Кто и когда рассказал, как это происходит, загадка. Ведь никто в камеру оттуда не возвращался. Однако все знают: связывают попарно проволокой. Проволокой – потому что веревки сейчас не достать, а «колючки» на армейских складах сколько угодно. Попарно – потому что ставят на колени лицом к могиле, а стреляют двое по команде, в затылок. Кто-то один обязательно свалится вниз и утянет за собой второго. Чекистам меньше работы.
Днем тоже иногда забирают, но всегда по одному и отвозят в Петрочека, на Гороховую. Оттуда два пути: либо на свободу (такое изредка случается, если нашелся влиятельный ходатай), либо, что чаще, тоже «в расход», но с соблюдением формальностей: с заседанием ревтрибунала. Это лучше, чем Ораниенбаум. Все-таки напечатают в газете, пропадешь не бесследно. Хоть родственники поминание закажут. А про тех, кого уводят в полночь, или вовсе ничего не сообщат, или дадут списком, переврав фамилии.
Антон много раз представлял, как с ним это произойдет, и, в зависимости от настроения, то цепенел от ужаса, то говорил себе: ну и ладно, отмучаюсь. Больше всего терзался вопросом: вставать на колени или не вставать. Раз все равно умирать, так стоя. Но если связан с кем-то проволокой? И потом, говорят (откуда-то известно): кто отказывается повиноваться – забивают прикладами и сбрасывают в могилу полумертвым, а потом сверху наваливают расстрелянных и засыпают землей. Это пострашней, чем пуля в затылок. Хватит ли силы духа не встать на колени? Или будет всё равно, лишь бы скорей? Об этом Антон думал больше, чем о самой смерти.
В полночь будет вот что.
Зажжется лампа, которая под потолком. Старший караула выйдет на середину камеры. Зашуршит бумагой. Второй подсветит фонарем – света все равно мало.

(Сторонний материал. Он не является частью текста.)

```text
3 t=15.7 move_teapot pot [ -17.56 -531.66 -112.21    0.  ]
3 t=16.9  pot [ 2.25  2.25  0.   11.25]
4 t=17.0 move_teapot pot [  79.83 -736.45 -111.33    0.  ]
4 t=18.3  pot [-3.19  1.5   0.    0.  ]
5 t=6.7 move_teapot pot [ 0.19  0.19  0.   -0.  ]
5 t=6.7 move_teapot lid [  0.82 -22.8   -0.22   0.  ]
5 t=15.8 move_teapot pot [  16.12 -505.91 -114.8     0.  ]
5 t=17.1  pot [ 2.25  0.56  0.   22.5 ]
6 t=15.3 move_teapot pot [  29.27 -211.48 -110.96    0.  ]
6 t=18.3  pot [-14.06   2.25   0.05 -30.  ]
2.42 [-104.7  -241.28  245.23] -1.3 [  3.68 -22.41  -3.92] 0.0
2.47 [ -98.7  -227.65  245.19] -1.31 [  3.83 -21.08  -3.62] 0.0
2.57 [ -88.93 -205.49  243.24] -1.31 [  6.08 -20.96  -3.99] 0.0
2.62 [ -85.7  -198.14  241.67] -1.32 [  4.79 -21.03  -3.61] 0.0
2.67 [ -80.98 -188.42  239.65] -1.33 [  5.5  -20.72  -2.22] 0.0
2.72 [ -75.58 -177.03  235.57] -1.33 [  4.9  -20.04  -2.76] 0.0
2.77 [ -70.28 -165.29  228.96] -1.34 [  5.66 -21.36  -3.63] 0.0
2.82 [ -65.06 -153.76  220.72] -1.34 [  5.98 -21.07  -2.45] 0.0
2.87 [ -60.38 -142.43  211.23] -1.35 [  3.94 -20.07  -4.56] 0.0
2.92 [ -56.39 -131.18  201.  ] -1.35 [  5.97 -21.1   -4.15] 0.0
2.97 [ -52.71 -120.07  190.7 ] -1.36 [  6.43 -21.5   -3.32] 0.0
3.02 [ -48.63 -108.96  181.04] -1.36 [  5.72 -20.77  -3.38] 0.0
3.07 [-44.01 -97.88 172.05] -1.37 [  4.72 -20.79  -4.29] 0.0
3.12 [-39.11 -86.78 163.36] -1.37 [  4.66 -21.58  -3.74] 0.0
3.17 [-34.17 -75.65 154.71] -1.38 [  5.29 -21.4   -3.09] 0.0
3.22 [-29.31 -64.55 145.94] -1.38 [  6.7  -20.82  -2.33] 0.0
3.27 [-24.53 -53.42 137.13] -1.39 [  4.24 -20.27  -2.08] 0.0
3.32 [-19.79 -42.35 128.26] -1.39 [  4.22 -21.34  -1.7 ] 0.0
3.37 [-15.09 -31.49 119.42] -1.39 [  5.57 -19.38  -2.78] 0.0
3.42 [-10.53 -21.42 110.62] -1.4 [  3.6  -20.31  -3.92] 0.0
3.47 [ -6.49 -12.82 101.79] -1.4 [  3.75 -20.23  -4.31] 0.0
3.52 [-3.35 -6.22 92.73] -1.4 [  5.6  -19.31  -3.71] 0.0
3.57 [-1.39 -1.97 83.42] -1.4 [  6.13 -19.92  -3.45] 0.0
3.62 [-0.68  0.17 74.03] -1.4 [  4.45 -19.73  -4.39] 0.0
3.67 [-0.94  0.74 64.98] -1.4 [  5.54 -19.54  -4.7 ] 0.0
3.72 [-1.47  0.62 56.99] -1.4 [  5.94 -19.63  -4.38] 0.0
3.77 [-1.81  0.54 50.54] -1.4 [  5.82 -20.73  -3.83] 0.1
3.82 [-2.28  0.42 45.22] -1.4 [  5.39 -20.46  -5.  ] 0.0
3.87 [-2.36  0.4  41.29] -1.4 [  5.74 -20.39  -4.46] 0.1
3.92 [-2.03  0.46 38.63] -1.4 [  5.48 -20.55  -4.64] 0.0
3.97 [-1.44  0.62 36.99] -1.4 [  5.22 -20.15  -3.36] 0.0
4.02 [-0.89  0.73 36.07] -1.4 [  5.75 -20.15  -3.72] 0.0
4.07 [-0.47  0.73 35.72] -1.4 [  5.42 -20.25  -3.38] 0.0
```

Тишина такая, что слышно, как палец ведет по листку, выискивая подчеркнутую фамилию.
И вот она прозвучала. Никто не шелохнется, но конвойные знают, где чье место, и уже идут двое, и повторяют фамилию, а если замешкаться – стаскивают за ноги. Потом хватают за шиворот – выталкивают в коридор.
Звучит следующая фамилия. И никогда не знаешь, сколько человек выкликнут на этот раз.
В первую ночь, когда Антон еще думал, что попал на Шпалерную по недоразумению и этот жуткий ритуал его коснуться не может, больше всего потрясла не грубость охранников, а то, что первый вызванный не мог сам идти, его волокли под руки, и из штанин вытекала жижа, а человек был видный, широкоплечий, с красивым и мужественным лицом. Потом-то Антон видел такое много раз.
Недавно пришла в голову мысль, поразившая своей верностью. И ведь не прочитал где-нибудь, сам додумался.
Революция, которую принято изображать девой с картины Делакруа, победой высоких идеалов над прозой скотского бытия, на самом деле являет собой нечто прямо противоположное – торжество грубой физиологии над всем красивым и достойным, что только есть в человеке.
Провозвестием грядущего победительного оскотинивания была некая мучительная подробность события, которое – Антон знал – всю жизнь будет для него примером величественной победы духа над плотью. В то страшное утро, когда Паша с плачем ворвалась к нему в комнату и сказала, что отец и мать умерли, Антон сначала окоченел, а потом хотел броситься в гостиную. Но Паша удержала.